Soon after I was born I was put with many other brass rods into a dark box, and nailed in very tightly; for I heard one of the workmen say that I was to take a very long journey over sea and land. There was fortunately a hole in my box, and looking I saw that we were first put on a train, and then carried into the hold of a big ship. Soon after we were all packed carefully and tightly in the hold, the steamer began to move, and we could hear the creaking of the rigging and the rattling of the racing engines, and feel the pitching and rolling of the great steamer itself.

I felt very glad when the pitching and rolling stopped, and the cover was taken from the hold, and the beautiful sunshine came streaming in, making the rats scurry off with their young to dark corners and cracks.

Just then we heard the bang of a cannon and the shrill scream of a whistle; and, wondering what was going to happen next, we heard the babble of many voices, and the patter of naked feet along the deck; and a voice shouted; “There, our gang is complete. We don’t want any more, and the sooner you others get over the side into your canoes, the better for your health.”

I heard an old palm-oil barrel who had taken this journey many times remark to a new one: “We are now off the Kroo Coast, West Africa, and have taken on Kroo boys[[3]] to work the cargo and keep the decks clean. That bang of the cannon was to call them, and the whistle was to hurry them.”

I do not know how many Kroo boys we engaged; but they were very noisy, and gave us many a sleepless night. At four o’clock in the morning, while we were at sea, they began to rub the decks with stones and scrape the ironwork with knives, talking incessantly all the time; but when we were in port it was worse, for they not only worked the winches right over our heads from early morn till late at night, but they came down into the hold, turned us over and pitched us about so that if I had not had a good wooden box round me I should have been badly bent and bruised.
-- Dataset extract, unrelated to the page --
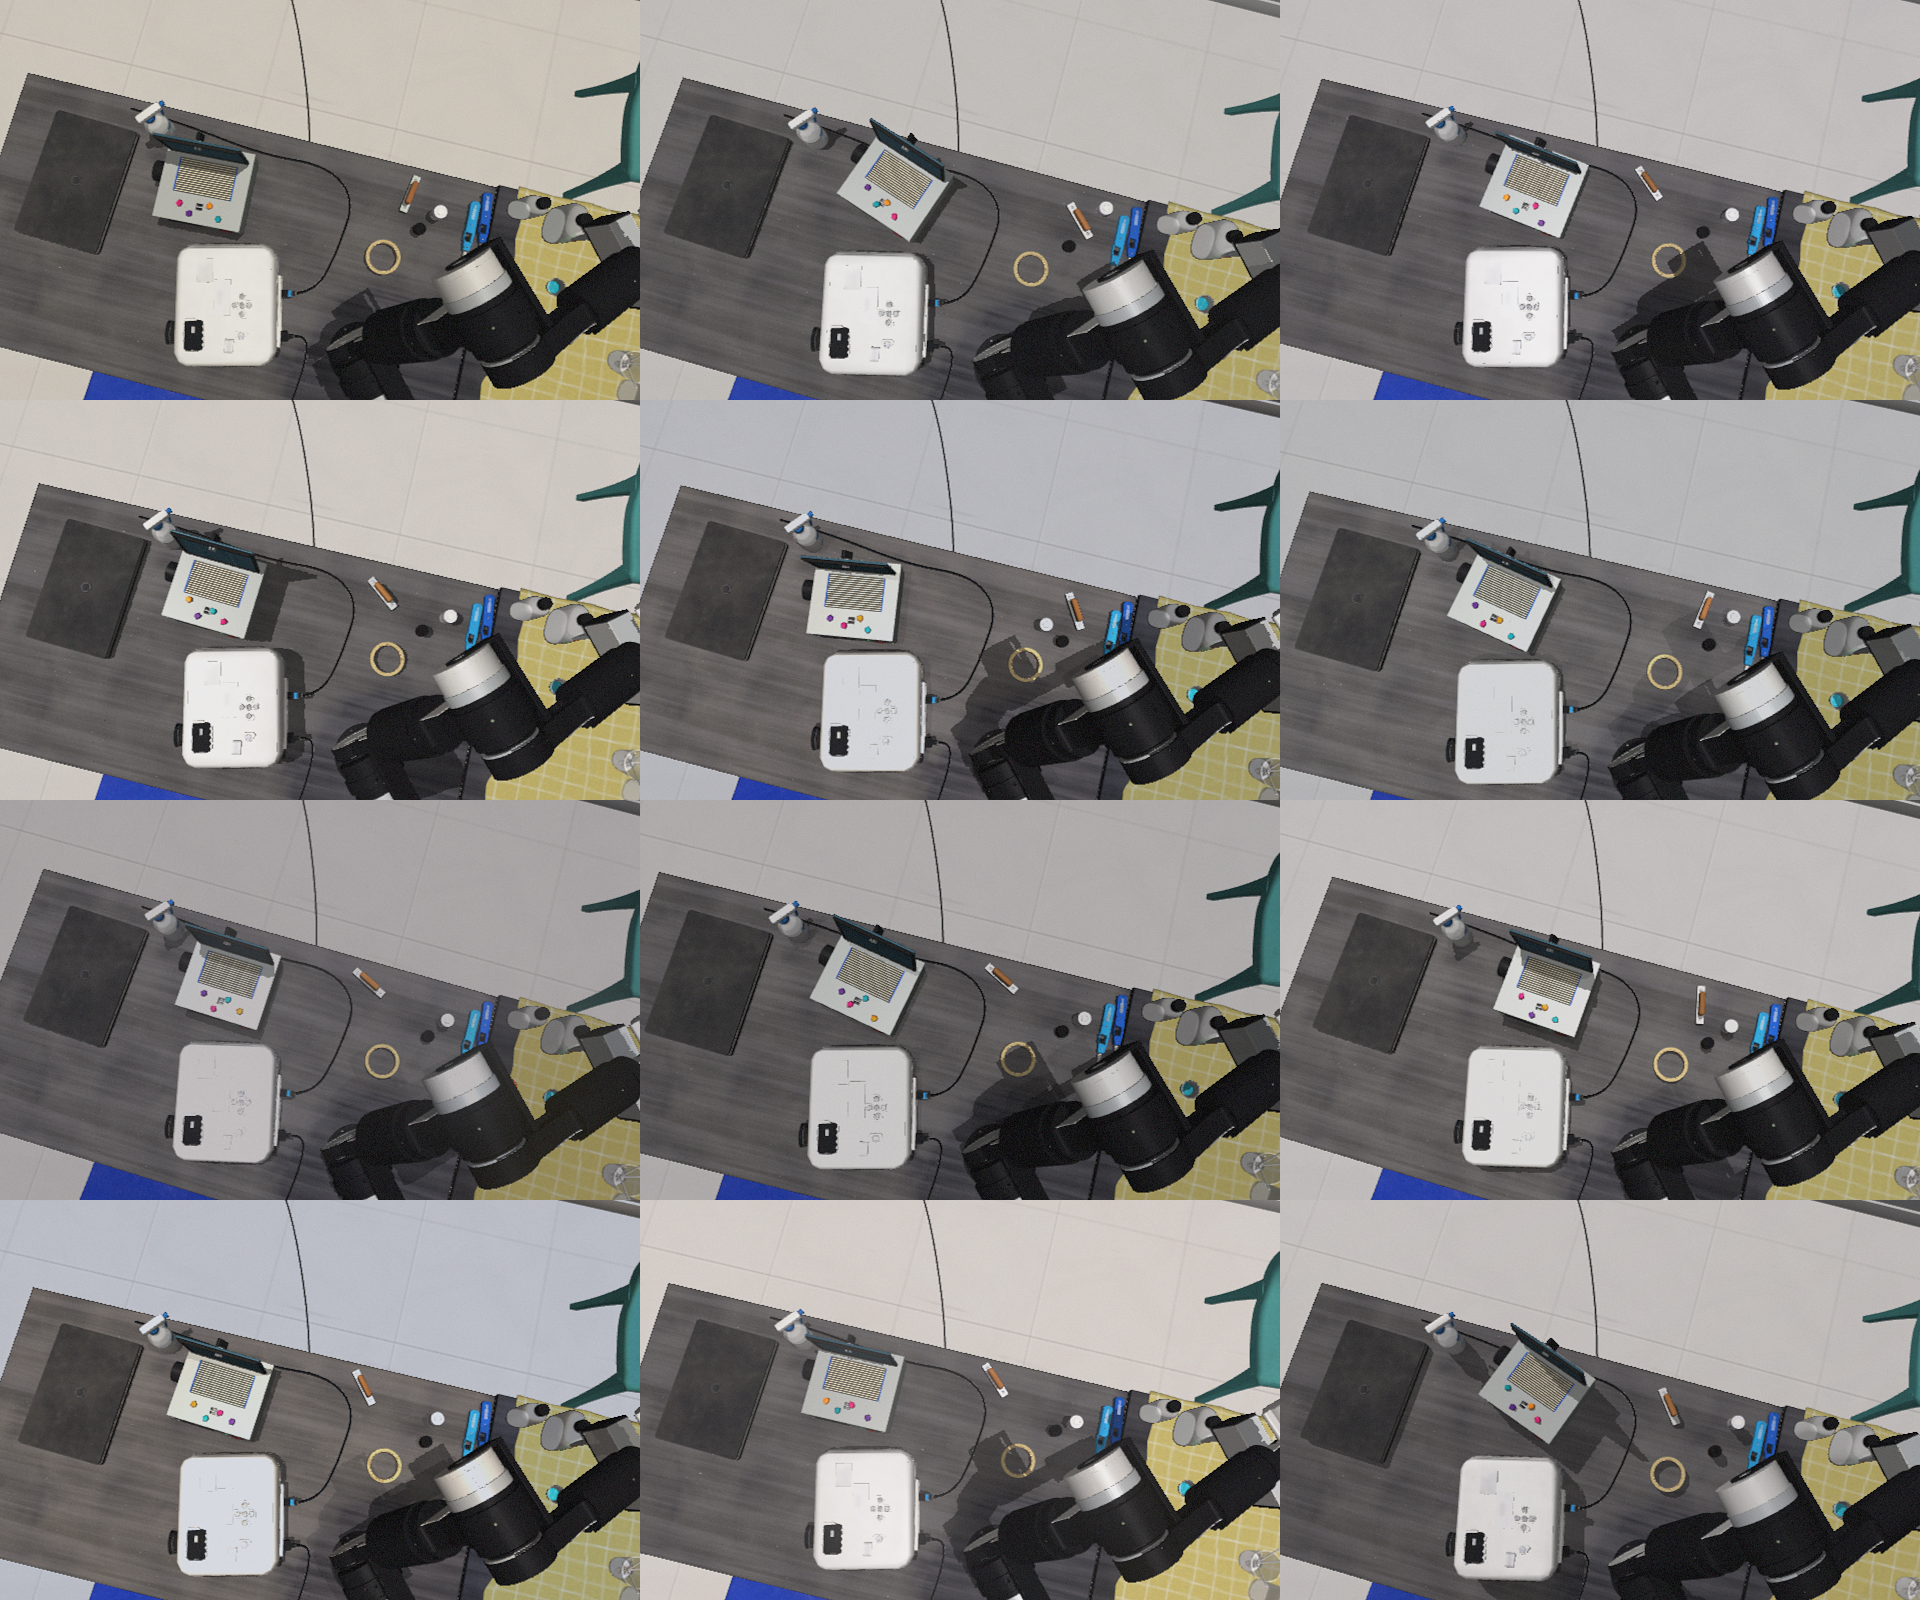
Some of my friends were smashed to pieces, and some bales I knew received deep gashes in their sides, and others I never saw again.
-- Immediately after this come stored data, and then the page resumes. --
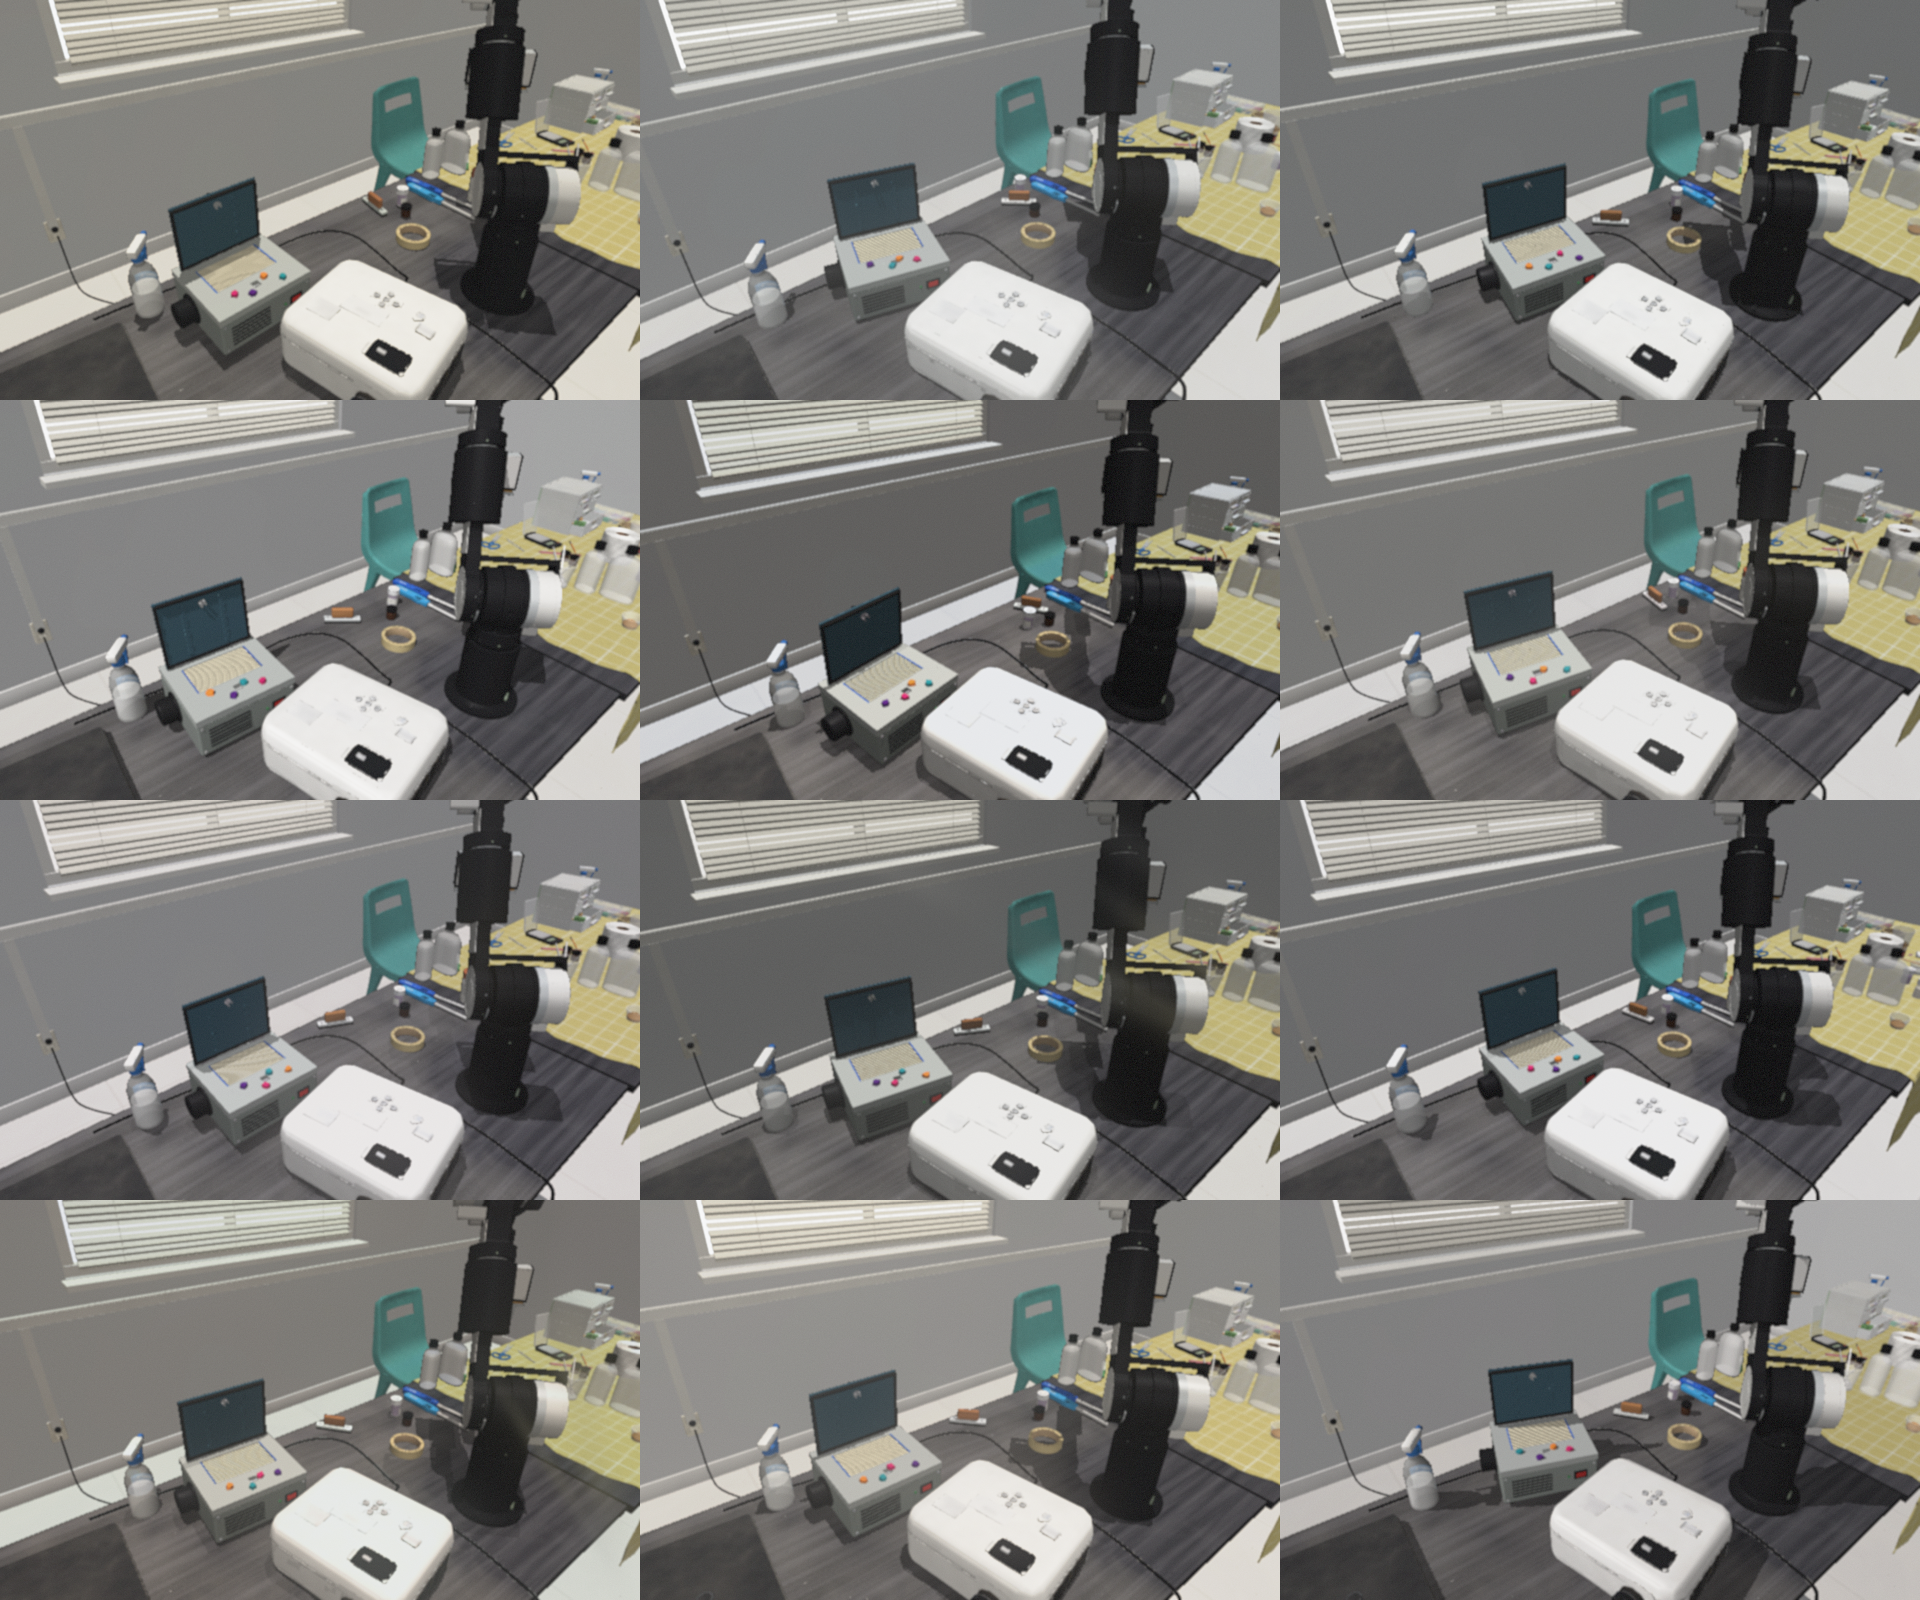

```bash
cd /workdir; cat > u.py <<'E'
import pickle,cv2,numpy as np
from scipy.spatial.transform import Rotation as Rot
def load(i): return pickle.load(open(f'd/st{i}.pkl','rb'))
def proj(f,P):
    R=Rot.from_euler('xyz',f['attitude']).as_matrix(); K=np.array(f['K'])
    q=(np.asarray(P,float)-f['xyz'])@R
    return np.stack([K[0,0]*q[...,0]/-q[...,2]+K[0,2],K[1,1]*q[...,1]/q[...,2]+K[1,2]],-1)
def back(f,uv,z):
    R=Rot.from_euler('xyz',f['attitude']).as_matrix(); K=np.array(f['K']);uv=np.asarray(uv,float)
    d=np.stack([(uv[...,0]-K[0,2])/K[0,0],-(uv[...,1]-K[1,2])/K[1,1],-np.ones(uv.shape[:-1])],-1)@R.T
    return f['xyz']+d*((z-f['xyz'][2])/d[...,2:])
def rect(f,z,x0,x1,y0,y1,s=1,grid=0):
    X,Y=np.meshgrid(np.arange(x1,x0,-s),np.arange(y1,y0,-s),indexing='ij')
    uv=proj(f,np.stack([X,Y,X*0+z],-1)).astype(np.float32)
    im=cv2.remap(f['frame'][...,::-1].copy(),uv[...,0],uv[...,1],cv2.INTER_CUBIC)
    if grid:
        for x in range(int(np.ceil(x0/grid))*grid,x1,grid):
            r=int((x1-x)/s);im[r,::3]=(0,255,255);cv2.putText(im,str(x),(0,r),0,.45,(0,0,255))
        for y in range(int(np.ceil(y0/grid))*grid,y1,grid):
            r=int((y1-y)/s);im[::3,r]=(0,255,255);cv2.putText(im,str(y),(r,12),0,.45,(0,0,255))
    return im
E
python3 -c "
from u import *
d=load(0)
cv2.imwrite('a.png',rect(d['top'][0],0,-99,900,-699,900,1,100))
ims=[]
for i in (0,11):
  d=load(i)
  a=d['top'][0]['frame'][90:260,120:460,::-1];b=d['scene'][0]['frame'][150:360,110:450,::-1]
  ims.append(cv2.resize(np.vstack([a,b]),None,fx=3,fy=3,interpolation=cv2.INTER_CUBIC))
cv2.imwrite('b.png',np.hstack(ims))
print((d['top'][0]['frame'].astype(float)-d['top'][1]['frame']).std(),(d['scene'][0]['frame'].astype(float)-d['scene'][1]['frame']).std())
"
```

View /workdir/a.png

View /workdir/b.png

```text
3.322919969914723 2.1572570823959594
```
It was a sad journey, full of partings, for those Kroo boys never came into our hold without tying up some of my friends, and we saw them for a moment hoisted into the air, and over the side they went, into what?--I knew later, but not then.

What curious names those Kroo boys had! Some of them still linger in my memory, such as: Peasoup, Teacup, Bottle-of-Beer, Brass-pan, Top-hat, Kettle, Arm-chair, Pen-and-ink, Kiss-me-quick, Flower-vase, Napoleon-Buonaparte, and Duke-of-Wellington.[[4]] I learned afterwards that the reason why they had these names was that their white masters, not being able to pronounce their proper country names when they first engaged them, gave them any name that happened to come into their heads at the moment, and such names stuck to them all the days of their service on the coast. It was amusing to hear these names called, or, when one was asked his name, to hear him answer: “Me, massa, me be Bottle-of-Beer.”

The Kroo boys good-humouredly retaliated by giving their masters names that picturesquely described any peculiarities they observed in them. One they called Big-nose, another Skinny-legs, another Long-legs, and a fourth Bald-head. There was more appropriateness in the names they gave their masters than the names they received from them.

About seven weeks after we started my box was tied with others, hoisted into the air, and thrown over the side of the ship into a big boat, and we were rowed ashore and landed at Banana. As we were going a Kroo boy spied me through my peephole, and tried hard to drag me out of my comfortable resting-place; but I clung tightly to the others, and thus successfully resisted his attempts to steal me. I soon found myself in a large store filled with huge piles of boxes, bales, and crates, and long rows of large bottles filled with rum and other fiery waters.

After a few days a white man came into our store, and, sorting out a large number of cases, bales and bottles, sent them away on the heads and shoulders of Kroo boys. For two days they were carrying out loads as quickly as they could, and just as I was thinking that I should not be disturbed a Kroo boy came and lifted my box in his strong arms, and, carrying me across the busy, sunlit yard, threw me with much force on the deck of a steamer, and I became unconscious.